WRNGM Primark protest

Women’s Rights Network Greater Manchester reject unisex spaces and gender self-identifying

  • Women’s Rights Network Greater Manchester are protesting gender self-identifying and advocating for sex-based rights
  • They have come under fire for controversial opinions and labelled TERFs on social media.
  • Mermaids says there is “no evidence” that gender self-identifying benefits predators.

Featured image: Women’s Rights Network Greater Manchester, Twitter @WRNmanchester

Women’s Right Network Greater Manchester are calling for a rethink on sex-based rights in Manchester- rejecting gender self-identifying.

They are campaigning against gender self-identifying in prisons and changing rooms and for amendments to the Equality Act 2010 “to make clear characteristic sex is biological sex” in an attempt to preserve the “dignity, respect and privacy” of biological women.

WRNGM has been in operation for 12 months, with membership said to be doubling over the past few months.

‘Men have no place in women’s changing rooms. To state this is neither hateful nor transphobic, it is simply the truth’

WRNGM

https://twitter.com/WRNmanchester/status/1605291945882161152


WRNGM have been the subject of controversy due to their rejection of gender self-identifying- receiving countless TERF (trans-exclusionary radical feminist) accusations on social media.

In response to the accusations Julie, of WRNGM, said: “We understand the need to protect marginalised groups. We don’t agree with protecting one marginalised group in the favour of another”.

Primark protests

As part of the campaign, members of the Women’s Rights Network Manchester recently protested against unisex changing rooms outside Primark in Market Street.

https://twitter.com/WRNmanchester/status/1599050315898052614


In December, WRNM members questioned shoppers entering Primark on whether they were aware of Primark’s changing room situation.

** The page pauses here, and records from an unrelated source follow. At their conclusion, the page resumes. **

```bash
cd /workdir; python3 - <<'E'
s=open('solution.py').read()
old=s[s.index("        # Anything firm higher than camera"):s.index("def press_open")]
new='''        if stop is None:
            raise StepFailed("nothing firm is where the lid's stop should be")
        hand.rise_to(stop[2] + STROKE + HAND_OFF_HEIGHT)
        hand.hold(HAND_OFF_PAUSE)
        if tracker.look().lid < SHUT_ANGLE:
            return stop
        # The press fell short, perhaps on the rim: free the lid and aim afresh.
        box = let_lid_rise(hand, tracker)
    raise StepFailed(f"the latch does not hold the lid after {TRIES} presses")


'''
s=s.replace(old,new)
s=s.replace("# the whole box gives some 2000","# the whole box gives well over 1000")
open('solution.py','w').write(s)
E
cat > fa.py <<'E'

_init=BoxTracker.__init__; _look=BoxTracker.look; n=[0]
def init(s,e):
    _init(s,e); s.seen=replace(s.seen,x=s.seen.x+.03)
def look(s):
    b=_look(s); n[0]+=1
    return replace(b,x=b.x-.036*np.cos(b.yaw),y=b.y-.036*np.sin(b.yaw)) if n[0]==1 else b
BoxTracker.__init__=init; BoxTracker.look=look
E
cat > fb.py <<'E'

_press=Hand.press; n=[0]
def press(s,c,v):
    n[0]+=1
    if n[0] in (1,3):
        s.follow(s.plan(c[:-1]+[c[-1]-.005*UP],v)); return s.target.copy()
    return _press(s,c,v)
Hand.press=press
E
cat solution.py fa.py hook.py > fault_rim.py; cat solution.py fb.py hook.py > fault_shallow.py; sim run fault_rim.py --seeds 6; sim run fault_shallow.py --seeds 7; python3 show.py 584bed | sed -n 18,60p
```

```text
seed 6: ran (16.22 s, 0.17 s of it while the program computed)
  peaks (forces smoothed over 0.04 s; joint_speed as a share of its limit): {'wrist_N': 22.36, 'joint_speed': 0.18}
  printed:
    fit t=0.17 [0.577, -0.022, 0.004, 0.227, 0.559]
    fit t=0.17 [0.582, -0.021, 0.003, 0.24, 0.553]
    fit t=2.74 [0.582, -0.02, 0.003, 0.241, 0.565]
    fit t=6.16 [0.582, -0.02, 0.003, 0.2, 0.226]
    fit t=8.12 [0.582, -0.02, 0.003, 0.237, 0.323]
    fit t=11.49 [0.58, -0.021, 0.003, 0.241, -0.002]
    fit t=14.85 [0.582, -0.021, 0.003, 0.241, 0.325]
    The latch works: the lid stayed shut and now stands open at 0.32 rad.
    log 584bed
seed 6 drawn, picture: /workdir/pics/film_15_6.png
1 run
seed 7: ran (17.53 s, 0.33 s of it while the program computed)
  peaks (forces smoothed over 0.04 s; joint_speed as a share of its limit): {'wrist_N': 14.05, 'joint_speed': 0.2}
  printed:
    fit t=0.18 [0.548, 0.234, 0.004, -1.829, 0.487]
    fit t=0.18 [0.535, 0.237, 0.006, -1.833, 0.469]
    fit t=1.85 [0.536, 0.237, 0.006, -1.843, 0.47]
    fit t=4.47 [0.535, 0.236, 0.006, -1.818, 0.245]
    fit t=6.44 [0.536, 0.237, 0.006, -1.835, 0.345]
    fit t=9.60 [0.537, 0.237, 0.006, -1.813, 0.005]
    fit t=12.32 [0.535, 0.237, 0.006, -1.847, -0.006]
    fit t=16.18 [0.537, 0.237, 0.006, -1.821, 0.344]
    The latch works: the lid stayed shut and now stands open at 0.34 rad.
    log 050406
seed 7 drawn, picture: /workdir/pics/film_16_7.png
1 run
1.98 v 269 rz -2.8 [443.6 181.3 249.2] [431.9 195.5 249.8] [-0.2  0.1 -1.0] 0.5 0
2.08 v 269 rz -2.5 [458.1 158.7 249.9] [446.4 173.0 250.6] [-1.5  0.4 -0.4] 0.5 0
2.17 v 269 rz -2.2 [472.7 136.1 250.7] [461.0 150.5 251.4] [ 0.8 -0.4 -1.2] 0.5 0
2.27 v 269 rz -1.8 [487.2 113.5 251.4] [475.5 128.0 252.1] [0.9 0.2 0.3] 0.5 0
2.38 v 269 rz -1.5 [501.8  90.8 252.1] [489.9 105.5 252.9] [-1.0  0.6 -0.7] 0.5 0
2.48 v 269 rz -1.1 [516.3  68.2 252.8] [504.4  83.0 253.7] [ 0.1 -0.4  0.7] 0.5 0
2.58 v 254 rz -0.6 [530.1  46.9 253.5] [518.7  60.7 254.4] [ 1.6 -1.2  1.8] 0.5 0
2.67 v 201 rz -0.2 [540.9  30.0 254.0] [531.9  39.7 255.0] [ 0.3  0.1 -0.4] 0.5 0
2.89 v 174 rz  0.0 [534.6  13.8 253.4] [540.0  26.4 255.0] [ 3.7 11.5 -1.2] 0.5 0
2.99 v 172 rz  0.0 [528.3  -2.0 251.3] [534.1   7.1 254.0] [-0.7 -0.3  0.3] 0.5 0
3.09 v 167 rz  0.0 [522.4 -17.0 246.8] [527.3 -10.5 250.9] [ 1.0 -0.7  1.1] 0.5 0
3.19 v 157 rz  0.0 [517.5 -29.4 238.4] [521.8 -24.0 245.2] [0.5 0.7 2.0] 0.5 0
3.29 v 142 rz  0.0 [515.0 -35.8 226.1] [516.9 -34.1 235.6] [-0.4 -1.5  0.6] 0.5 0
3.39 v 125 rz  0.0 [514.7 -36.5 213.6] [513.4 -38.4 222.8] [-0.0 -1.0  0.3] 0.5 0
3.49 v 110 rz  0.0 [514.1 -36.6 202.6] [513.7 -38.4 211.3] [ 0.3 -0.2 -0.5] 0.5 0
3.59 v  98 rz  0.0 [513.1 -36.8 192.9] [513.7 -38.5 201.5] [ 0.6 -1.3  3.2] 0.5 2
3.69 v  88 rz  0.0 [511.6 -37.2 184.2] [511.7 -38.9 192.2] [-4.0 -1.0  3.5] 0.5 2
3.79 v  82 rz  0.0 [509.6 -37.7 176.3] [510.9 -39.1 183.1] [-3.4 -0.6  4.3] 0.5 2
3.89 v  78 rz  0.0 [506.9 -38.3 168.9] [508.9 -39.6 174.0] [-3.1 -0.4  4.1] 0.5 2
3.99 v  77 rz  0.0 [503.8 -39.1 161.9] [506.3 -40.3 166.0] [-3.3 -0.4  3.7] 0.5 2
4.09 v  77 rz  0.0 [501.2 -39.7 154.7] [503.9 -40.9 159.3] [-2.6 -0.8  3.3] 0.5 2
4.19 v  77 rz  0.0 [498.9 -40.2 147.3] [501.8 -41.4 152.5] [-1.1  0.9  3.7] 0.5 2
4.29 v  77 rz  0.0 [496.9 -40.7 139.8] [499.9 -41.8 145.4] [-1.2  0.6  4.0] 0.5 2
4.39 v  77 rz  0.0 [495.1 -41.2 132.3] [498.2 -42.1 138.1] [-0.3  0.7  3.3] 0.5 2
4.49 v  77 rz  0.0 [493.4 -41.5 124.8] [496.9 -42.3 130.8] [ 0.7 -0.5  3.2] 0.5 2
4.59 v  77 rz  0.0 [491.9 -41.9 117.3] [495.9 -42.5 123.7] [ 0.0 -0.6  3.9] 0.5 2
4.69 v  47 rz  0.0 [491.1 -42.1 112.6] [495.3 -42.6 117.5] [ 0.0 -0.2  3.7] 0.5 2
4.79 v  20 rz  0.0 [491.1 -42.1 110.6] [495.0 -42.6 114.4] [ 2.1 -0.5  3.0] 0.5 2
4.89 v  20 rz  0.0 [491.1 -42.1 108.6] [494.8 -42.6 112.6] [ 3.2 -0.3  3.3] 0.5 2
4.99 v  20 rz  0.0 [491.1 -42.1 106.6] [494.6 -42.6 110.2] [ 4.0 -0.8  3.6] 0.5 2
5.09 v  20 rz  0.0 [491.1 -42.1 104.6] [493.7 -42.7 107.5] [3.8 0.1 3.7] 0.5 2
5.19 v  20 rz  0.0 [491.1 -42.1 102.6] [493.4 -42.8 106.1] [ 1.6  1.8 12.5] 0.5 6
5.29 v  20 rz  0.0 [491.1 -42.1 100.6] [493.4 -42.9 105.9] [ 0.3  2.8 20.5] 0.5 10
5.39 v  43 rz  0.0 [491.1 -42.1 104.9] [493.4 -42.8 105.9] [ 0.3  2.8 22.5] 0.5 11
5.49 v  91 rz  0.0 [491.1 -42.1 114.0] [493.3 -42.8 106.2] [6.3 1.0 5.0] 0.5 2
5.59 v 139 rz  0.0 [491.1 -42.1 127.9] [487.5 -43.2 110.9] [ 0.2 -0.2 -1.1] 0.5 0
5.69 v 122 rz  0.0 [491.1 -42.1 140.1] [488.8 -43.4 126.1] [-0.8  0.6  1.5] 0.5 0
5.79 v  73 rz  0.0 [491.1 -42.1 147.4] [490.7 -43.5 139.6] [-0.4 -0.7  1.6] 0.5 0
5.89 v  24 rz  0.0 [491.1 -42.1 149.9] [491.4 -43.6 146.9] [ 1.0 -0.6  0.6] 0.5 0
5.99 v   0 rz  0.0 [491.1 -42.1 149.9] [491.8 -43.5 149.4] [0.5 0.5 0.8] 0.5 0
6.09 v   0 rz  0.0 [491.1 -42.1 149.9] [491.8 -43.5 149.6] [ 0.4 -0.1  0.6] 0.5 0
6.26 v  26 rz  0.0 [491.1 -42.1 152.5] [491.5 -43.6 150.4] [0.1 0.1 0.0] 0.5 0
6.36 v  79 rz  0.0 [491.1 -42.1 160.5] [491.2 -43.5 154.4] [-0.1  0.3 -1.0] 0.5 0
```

Julie stated that of the shoppers questioned, 95% were not aware Primark only has “unisex” facilities and allows gender-self identifying in their women-only facilities.

She added that GMRWN hopes Primark will “have the courtesy to tell customers” or “reconsider” their changing room policy for the “dignity, respect and privacy” of women.

Primark’s changing room policy

Primark abandoned its unisex-only changing room model in late 2022 after a TikTok emerged from user Charlotte Kirby describing the distress she experienced when two men walked in on her in a unisex changing room.

@charlottemkirby

Please be aware/spread the word and stay safe girls. Don’t go in changing rooms alone. This never even crossed my mind when I went into a unisex changing room. Thank you @primark for dealing with this so well. I know worst things could have happened but I still feel very shaken up.

♬ original sound – Charlotte Kirby

Primark in Market Street offers both a unisex changing room and a women-only changing room. However, in the women-only area Primark has said that “customers are not required to provide identification” of gender.

Primark has been contacted for a comment.

Response from trans-rights activists

‘How and at what point do we decide who is and isn’t a woman’

Mermaids UK

Mermaids UK is one of the UK’s leading LBTQ+ charities, offering support to gender-diverse young people and seeking to inform the public about gender identity.

On gender self-identifying in single-sex spaces, they say: “If we legislate to police gender in toilets, then how and at what point do we decide who is and isn’t a woman?

“Will all facilities require a gender checking attendant? Do tall, broad or deeper-voiced women face being challenged for ID to prove their gender? Will women with short hair who dress in traditionally-male clothing be asked to prove their sex? Will a woman be forced to show a stranger their body to pass a gender test?

“None of this sounds remotely progressive and none of it sounds like the empowerment of women. As we say in our open letter to the author J.K.Rowling, trans people have been using toilets, trying on clothes in changing rooms, accessing domestic violence facilities, and generally getting on with their lives for as long as single-sex spaces have existed and there is absolutely no evidence we’re aware of, from the police, local authorities, shops, refuges or anywhere else besides, that predators have used the provisions of the Equality Act 2010 to gain access to women’s spaces. None.

“If even a scrap of such evidence existed, you can be certain the anti-transgender lobby would be promoting it.”